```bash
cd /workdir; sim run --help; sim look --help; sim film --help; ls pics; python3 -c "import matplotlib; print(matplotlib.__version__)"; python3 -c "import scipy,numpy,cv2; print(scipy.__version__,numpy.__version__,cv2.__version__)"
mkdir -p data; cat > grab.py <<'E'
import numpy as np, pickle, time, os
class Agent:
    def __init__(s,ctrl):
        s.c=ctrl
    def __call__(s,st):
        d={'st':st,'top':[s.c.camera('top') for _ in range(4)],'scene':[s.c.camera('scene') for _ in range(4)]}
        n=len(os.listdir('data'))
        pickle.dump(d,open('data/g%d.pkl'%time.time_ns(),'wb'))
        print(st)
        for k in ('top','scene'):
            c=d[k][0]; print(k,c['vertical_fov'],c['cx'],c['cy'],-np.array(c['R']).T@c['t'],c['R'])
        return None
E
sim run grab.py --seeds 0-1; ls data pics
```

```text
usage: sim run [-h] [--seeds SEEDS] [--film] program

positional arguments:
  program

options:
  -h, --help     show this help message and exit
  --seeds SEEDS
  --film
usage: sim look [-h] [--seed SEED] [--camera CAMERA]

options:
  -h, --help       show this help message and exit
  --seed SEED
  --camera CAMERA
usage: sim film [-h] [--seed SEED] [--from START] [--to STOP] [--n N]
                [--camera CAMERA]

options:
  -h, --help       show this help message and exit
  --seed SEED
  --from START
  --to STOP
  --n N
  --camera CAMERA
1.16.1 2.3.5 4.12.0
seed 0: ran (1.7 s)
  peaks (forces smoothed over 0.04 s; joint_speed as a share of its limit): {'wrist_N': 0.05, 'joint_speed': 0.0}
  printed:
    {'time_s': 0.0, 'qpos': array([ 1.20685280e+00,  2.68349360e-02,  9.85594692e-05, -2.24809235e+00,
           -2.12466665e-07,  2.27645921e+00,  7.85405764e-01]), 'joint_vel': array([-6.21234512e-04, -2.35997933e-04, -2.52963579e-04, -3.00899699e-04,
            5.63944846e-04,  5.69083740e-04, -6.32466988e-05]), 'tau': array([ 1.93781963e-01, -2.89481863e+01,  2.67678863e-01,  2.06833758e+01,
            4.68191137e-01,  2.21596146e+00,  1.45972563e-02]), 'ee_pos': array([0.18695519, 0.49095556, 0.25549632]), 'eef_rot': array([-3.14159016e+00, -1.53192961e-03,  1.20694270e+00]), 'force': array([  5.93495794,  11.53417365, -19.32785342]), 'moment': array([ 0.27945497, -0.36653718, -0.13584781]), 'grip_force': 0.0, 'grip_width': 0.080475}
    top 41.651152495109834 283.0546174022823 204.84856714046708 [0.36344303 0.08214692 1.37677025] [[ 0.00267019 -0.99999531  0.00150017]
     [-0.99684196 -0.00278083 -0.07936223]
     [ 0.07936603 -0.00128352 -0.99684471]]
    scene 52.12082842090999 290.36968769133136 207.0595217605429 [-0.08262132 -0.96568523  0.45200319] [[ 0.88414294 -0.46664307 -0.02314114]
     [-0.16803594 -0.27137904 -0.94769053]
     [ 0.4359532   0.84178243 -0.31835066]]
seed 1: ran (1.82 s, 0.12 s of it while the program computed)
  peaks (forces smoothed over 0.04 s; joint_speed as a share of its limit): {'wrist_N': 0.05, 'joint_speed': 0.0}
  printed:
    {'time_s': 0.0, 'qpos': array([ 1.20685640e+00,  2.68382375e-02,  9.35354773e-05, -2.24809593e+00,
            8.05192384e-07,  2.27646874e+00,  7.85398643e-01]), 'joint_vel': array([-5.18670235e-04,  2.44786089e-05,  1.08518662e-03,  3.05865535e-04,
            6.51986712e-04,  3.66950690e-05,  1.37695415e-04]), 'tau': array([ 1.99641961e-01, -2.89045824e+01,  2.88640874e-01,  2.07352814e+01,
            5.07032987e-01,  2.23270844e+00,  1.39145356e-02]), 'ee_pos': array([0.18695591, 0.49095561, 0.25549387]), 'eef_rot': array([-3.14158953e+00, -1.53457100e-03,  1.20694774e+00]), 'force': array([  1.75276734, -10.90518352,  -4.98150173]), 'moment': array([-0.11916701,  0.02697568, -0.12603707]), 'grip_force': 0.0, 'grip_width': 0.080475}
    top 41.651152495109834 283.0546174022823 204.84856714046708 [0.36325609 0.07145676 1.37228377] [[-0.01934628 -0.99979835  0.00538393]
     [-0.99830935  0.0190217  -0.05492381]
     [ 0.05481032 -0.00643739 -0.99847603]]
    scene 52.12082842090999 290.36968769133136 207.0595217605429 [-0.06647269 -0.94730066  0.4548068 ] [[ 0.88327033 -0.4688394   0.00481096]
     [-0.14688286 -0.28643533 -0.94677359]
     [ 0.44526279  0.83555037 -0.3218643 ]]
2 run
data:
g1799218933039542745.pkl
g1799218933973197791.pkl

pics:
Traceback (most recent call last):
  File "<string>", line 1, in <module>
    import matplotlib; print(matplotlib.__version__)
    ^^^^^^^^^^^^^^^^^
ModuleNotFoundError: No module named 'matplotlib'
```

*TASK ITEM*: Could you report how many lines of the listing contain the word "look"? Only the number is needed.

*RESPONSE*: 2